On the other hand, he said that the European country will still face difficulties to continue with the supply, which means that Brazil's role as a provider of internal and external cereal supply continues without major changes.

“We know that Ukraine will not be able to supply what it supplied (before the war). It is not known how much it will be able to extract from the field, there is the loss of manpower in the country, internal logistics, problems in the ports”, he commented.

Regarding the production costs of the meat industry, one of the main consumers of corn for animal feed, Santin said that eventual reliefs will be more related to the harvest of the second Brazilian crop than to the global movement involving Ukraine.

“We will have an abundant corn crop in Brazil,” he said.

Noting, however, that there is no room for large drops in meat prices due to other production costs that remain high.

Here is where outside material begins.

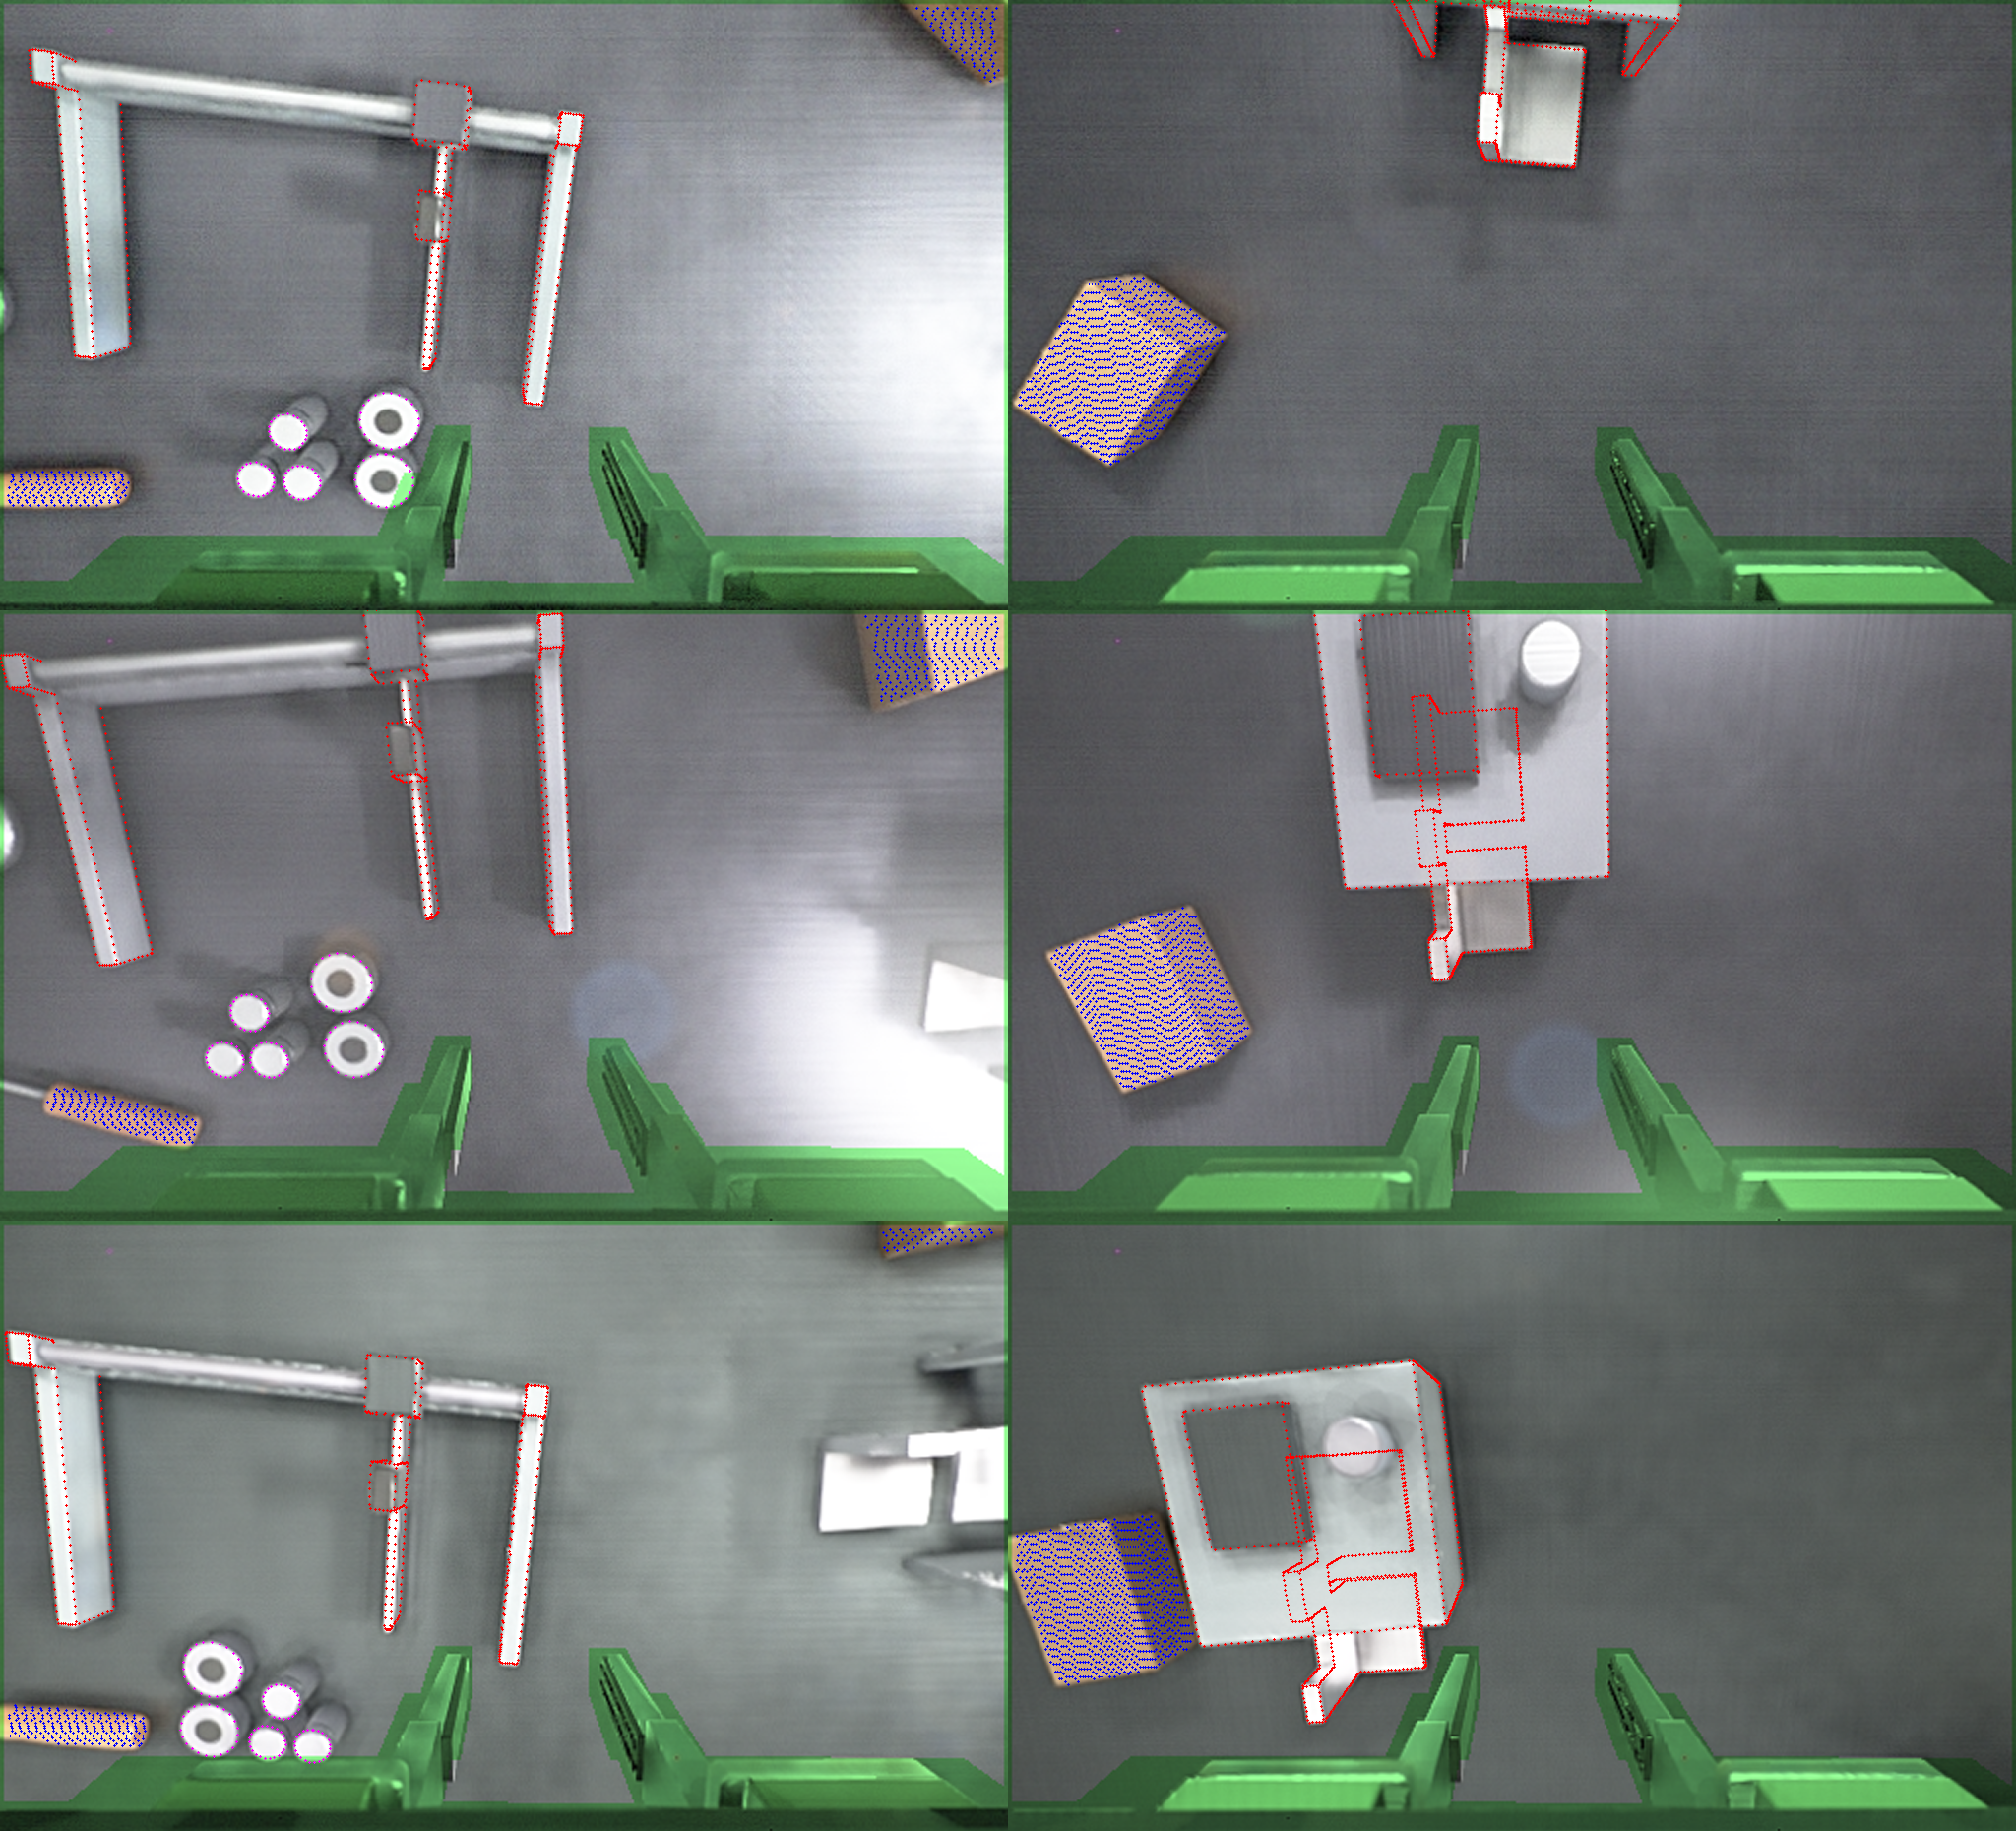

Regarding the global effects of the resumption of Ukrainian shipments, the director of Agribusiness at Itaú BBA, Pedro Fernandes, said that, in general, there will be relief.

"With the moment of food insecurity that we live and the high price of food also generating very high inflation, this news comes to calm down, it indicates that we are going to normality", he said.

“The assessment that we can have is that the agricultural production of this crop, both from Ukraine and Russia, comes to the market, it is certainly positive from the point of view of greater product availability at a time of great scarcity” , he added.